Percival Puggina
“Qualquer pessoa que tenha os jornais e a TV como sua fonte
principal de informações está excluída, in limine, da possibilidade de julgar
razoavelmente a veracidade e a importância relativa das notícias.” (Olavo de
Carvalho, em “Quem eram os ratos?”)
Em 2012, num excelente artigo que pode ser lido aqui, o
autor da frase acima discorreu sobre a distância que, em períodos soturnos da
história, se estabelece entre o conjunto de crenças (e incertezas) da parcela
pensante da sociedade e as inabaláveis convicções que marcam a opinião das
massas.
É diante disso que a frase em epígrafe amplia sua
importância como auxiliar de diagnóstico da situação nacional. De 2012 para cá,
ocorreu a explosão das redes sociais, que disponibilizou, à massa, o acesso a um
volume até então inconcebível de informações, conhecimentos (para os mais
dispostos a buscá-los) e capacidade de interpretação. O jornal impresso do dia
tornou-se um depósito de notícias de ontem, opiniões sobre os fatos de
anteontem e variedades. O noticiário dos canais tradicionais de TV perdeu sua
dimensão informativa e ampliou dedicação à tarefa de adequar os fatos à opinião
dos editores. Algumas emissoras de rádio e TV abriram canais e frequências
voltados exclusivamente às “news”. O jornalismo, enfim, se digitalizou.
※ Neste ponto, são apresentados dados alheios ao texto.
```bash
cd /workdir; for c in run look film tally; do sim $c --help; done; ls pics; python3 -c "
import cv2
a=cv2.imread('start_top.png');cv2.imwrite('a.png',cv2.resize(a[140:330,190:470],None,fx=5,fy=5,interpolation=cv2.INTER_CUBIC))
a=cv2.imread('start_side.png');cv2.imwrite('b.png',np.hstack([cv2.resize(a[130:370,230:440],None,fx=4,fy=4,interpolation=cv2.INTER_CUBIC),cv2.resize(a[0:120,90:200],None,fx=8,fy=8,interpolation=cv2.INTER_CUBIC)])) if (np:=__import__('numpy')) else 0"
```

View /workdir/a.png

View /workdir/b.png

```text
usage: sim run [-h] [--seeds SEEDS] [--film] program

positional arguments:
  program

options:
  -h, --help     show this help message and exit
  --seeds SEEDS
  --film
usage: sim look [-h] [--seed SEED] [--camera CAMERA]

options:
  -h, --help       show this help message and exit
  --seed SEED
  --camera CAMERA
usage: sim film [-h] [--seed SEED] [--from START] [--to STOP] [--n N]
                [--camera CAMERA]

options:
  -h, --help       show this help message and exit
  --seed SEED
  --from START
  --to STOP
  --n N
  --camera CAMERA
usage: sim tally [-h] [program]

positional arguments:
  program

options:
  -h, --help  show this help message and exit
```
Não foi por livre e espontânea vontade que o fizeram, mas
por exigência da força avassaladora de suas novas concorrentes: as redes
sociais, que, em muito pouco tempo, revolucionaram o mundo da comunicação. E o
da manipulação. É verdade que as redes sociais se prestam para a proliferação
das fake news, mas não parece sensato mencionar esse fato sem incluir a
tradicional manipulação das notícias pelos grandes veículos.
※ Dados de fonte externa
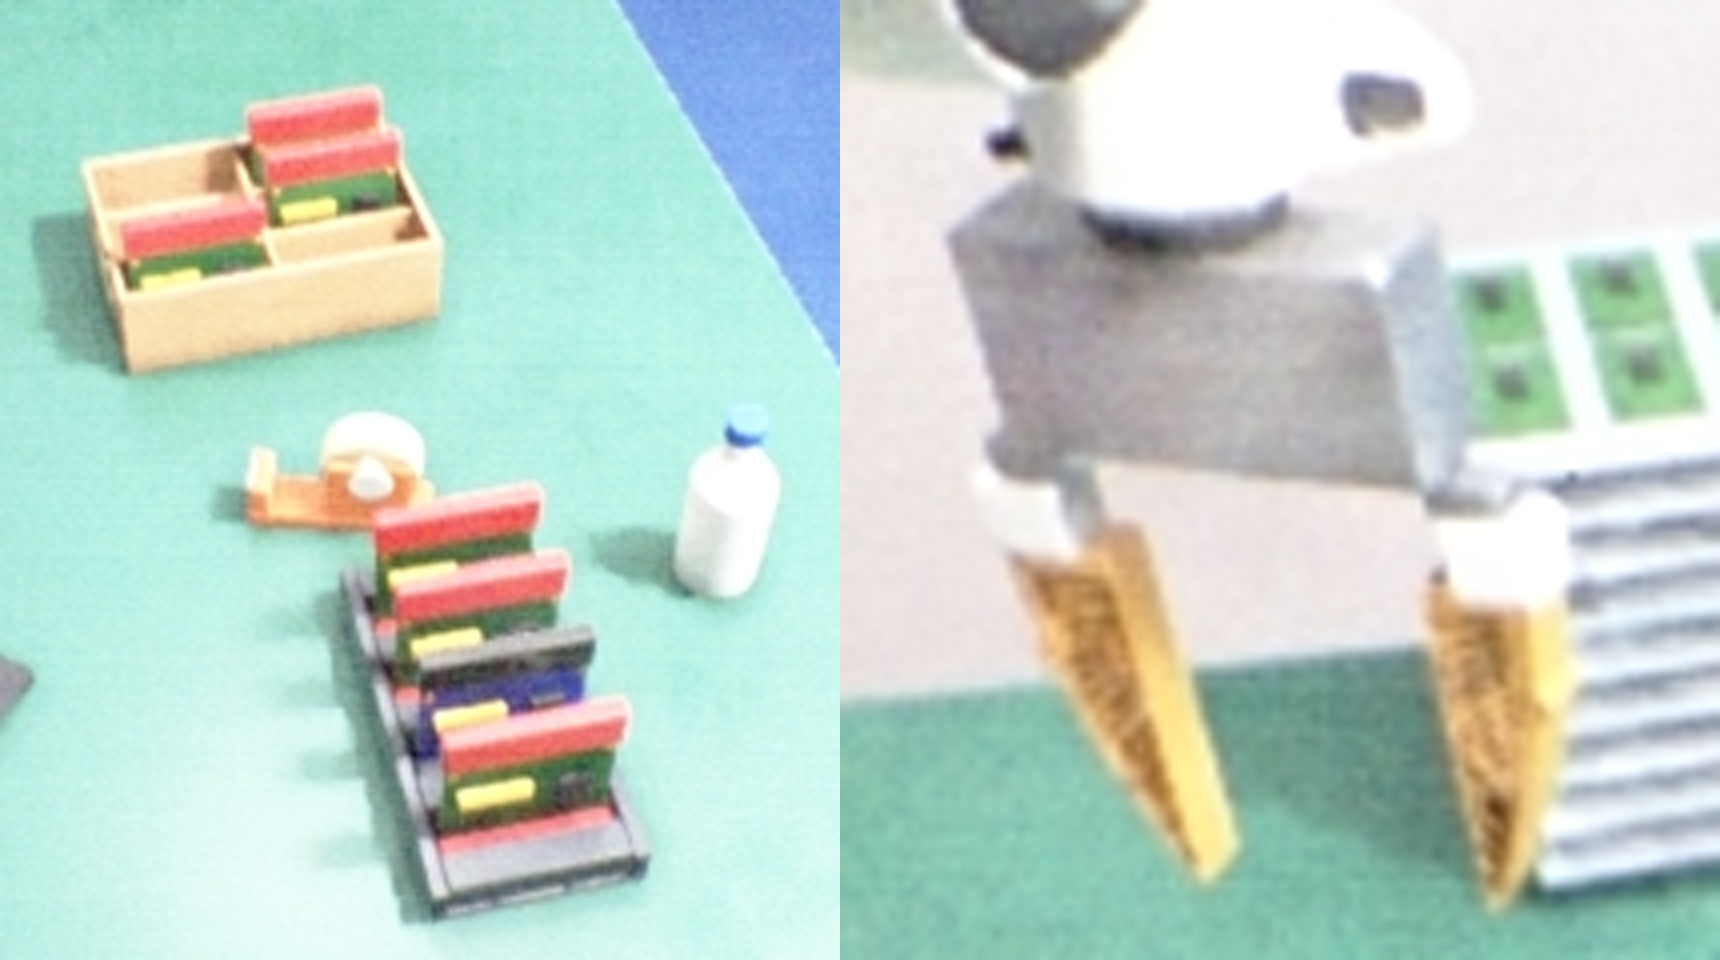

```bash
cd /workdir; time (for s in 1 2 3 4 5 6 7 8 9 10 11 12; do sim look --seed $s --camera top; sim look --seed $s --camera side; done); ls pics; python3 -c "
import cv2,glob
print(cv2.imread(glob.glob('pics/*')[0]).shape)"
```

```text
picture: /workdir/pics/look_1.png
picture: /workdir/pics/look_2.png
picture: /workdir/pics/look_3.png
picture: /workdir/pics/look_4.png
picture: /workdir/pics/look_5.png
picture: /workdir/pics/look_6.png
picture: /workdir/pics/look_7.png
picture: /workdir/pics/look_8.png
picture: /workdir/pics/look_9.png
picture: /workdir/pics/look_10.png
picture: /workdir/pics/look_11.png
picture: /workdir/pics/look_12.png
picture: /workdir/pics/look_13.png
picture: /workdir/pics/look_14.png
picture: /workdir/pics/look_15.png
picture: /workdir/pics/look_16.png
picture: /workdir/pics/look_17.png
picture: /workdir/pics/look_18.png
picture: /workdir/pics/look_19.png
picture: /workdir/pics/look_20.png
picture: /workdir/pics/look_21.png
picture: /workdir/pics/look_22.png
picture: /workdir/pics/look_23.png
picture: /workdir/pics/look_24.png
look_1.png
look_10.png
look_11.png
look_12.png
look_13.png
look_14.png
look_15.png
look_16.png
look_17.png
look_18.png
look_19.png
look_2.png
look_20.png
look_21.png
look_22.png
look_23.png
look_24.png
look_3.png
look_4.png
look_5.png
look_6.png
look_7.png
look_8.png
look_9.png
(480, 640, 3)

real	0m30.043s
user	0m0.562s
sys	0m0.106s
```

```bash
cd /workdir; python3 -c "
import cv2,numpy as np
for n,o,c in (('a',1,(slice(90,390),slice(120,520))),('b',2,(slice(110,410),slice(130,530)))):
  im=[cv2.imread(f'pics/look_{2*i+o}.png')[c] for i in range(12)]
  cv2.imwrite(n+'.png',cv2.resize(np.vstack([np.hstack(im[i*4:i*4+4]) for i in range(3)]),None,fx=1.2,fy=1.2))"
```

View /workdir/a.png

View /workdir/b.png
Voltando à frase do Olavo. A longa história do jornalismo
está ligada ao binômio notícia-opinião. Os jornais tinham colunas de opinião,
nas quais uns poucos analistas, presumivelmente qualificados, serviam aos
leitores suas interpretações dos fatos em curso.
Era um grupo restrito,
infinitamente menor do que o requerido pela dinâmica da vida social e, como
regra quase geral, orientado para servir ao alinhamento ideológico que buscava
o poder no Brasil. Foi assim que o PT e os partidos de esquerda conseguiram
crescer sob o beneplácito da mesma “grande mídia” da qual sempre tanto se
queixaram. E mesmo isso fez parte da estratégia. Só o referido beneplácito pode
explicar as longas décadas em que o criminoso trabalho do Foro de São Paulo
permaneceu oculto e protegido, enquanto toda menção a ele era tratada como
“teoria da conspiração”. Só esse beneplácito pode explicar que prosperasse a ideia
de que os partidos de esquerda eram incorruptíveis e poderiam passar o Brasil a
limpo, mesmo depois da morte de Celso Daniel e de tantas experiências de gestão
em Estados e municípios. Só esse beneplácito pode explicar que o PT chegasse ao
poder com um discurso contrário àquele que construiu seu caminho até ele. E
ficasse tudo por isso mesmo, inclusive quando reverteu sua marcha-ré. O que
hoje se vê é escala ampliada do que há muito se via.
A única disputa que a esquerda perdeu e sabe que perdeu, no
Brasil, nas últimas décadas, foi a das redes sociais. Elas tornaram visível a
existência de vida inteligente fora da esquerda. A derrota intelectual foi tão
acachapante que o petismo precisou mudar de ramo, criar uma seita e se
reinstituir como igreja... É a antipolítica pela falência do que se apresentava
como razão.
Percival Puggina, membro da Academia Rio-Grandense de
Letras, é arquiteto, empresário e escritor.